Plugging in the numbers:

• Number of moles = \(0.250 \times 0.600\) = \(0.150\) moles

This calculation helps predict how much of a substance is present in the solution, which is crucial for stoichiometry in chemical reactions.

Molality

Molality (\(m\)) is another way to express the concentration of a solution. Unlike molarity, which depends on volume, molality is based on the mass of the solvent and is defined as the number of moles of solute per kilogram of solvent.

This can be especially useful in solutions where temperature changes might alter volume but not mass. Calculating moles from molality involves the following relationship:

• Number of moles = Molality \(\times\) Mass of the solvent (in kg)

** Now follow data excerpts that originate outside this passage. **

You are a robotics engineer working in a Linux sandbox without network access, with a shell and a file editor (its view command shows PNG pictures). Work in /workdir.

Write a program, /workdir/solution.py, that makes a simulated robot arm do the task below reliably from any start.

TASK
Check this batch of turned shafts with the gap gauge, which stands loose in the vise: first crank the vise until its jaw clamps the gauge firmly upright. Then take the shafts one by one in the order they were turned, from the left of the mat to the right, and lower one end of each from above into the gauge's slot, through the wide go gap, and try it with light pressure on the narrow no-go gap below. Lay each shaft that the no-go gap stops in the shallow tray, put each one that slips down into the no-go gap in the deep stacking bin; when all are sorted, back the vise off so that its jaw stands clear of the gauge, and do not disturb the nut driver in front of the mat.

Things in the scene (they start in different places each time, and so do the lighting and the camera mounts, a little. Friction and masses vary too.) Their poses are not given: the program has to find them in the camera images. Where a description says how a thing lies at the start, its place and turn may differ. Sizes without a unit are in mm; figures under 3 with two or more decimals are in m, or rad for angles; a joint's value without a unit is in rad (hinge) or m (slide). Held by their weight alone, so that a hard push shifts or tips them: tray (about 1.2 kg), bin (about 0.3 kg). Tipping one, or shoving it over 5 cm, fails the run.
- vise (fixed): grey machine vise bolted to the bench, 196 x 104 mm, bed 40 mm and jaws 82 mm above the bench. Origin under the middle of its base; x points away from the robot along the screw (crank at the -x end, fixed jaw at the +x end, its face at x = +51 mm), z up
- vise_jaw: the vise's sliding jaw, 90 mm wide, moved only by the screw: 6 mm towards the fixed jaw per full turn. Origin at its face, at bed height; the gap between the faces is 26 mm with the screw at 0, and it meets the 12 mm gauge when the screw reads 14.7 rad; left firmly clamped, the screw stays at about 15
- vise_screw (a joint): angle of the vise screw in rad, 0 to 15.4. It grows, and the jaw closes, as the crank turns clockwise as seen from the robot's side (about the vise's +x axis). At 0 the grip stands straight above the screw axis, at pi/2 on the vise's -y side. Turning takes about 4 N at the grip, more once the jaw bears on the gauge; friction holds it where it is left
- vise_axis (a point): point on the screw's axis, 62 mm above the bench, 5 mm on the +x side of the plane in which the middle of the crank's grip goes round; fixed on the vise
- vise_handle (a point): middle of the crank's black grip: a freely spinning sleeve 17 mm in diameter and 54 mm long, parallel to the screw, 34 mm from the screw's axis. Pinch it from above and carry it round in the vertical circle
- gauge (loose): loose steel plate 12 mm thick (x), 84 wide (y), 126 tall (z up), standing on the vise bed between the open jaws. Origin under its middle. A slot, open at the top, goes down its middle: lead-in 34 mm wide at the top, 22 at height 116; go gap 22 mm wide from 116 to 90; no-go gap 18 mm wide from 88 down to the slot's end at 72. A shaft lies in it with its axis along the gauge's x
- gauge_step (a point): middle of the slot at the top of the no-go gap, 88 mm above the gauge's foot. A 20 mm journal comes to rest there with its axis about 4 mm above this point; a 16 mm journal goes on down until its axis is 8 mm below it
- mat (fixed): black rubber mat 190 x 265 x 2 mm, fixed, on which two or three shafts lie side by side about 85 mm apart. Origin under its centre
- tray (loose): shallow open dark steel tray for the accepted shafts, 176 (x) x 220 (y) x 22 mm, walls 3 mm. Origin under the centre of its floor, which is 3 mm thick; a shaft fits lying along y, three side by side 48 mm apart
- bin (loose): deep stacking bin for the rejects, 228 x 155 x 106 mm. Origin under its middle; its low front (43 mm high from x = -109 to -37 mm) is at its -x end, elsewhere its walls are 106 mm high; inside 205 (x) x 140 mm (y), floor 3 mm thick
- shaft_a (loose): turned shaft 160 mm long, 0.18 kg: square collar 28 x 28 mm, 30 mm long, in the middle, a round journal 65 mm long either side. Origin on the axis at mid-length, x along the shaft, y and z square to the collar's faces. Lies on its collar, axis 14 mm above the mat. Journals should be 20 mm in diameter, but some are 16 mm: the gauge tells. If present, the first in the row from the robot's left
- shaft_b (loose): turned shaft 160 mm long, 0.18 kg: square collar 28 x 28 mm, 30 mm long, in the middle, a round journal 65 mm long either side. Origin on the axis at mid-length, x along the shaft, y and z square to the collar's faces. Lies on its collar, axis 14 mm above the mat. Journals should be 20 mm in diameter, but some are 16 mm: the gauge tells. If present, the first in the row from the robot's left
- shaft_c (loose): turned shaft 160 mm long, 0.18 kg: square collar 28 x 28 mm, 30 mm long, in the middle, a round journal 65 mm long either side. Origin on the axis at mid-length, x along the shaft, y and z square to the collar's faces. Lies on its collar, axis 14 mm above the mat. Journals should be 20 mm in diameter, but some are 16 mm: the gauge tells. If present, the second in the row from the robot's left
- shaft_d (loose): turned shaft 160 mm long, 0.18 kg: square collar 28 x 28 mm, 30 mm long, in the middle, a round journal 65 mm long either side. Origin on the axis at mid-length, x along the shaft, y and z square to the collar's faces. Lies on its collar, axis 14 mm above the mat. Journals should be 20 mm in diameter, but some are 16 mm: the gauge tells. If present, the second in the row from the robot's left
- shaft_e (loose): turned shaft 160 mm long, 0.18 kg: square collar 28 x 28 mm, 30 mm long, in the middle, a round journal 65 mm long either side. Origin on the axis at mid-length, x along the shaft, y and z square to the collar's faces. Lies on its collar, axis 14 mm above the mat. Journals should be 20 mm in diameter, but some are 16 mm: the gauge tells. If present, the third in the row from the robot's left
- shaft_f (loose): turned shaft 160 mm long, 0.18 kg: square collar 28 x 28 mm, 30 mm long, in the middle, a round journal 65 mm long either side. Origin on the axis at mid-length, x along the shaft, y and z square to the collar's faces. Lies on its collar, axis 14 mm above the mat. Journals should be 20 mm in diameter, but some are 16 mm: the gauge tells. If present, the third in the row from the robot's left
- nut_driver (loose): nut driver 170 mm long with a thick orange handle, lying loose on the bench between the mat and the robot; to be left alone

In exercises involving solutions with given molality, like 0.180 m KCl, you can determine the moles of solute by:

• Calculating the required mass using the molecular weight of the solute
• Using the formula to obtain moles: \(0.180 \times \frac{86.4}{74.6}\)
• Resulting in approximately \(0.209\) moles of KCl

Remember that molality is temperature-independent and can provide more accurate results in various chemical applications.

Mass Percentage

Mass percentage is a concentration term used to describe how much of a solute is present in a solution based on its mass, represented as a percentage. It's calculated by dividing the mass of the solute by the total mass of the solution and multiplying by 100.

This concept is particularly valuable when dealing with solid mixtures dissolved in a liquid. To find the number of moles from a solution with a known mass percentage:

• First, calculate the actual mass of the solute using the formula:Mass of solute = (Mass percentage / 100) \(\times\) Total mass of solution
• Then, determine the number of moles by dividing the mass of the solute by its molecular weight.

For instance, with 124.0 g of a solution containing 6.45% glucose:

• Mass of glucose = \((6.45/100) \times 124.0 = 8.00\) g
• Calculate moles = \(\frac{8.00}{180.18}\) = 0.0444 moles

Understanding mass percentage aids in converting between mass and moles, critical for preparing solutions and reagents.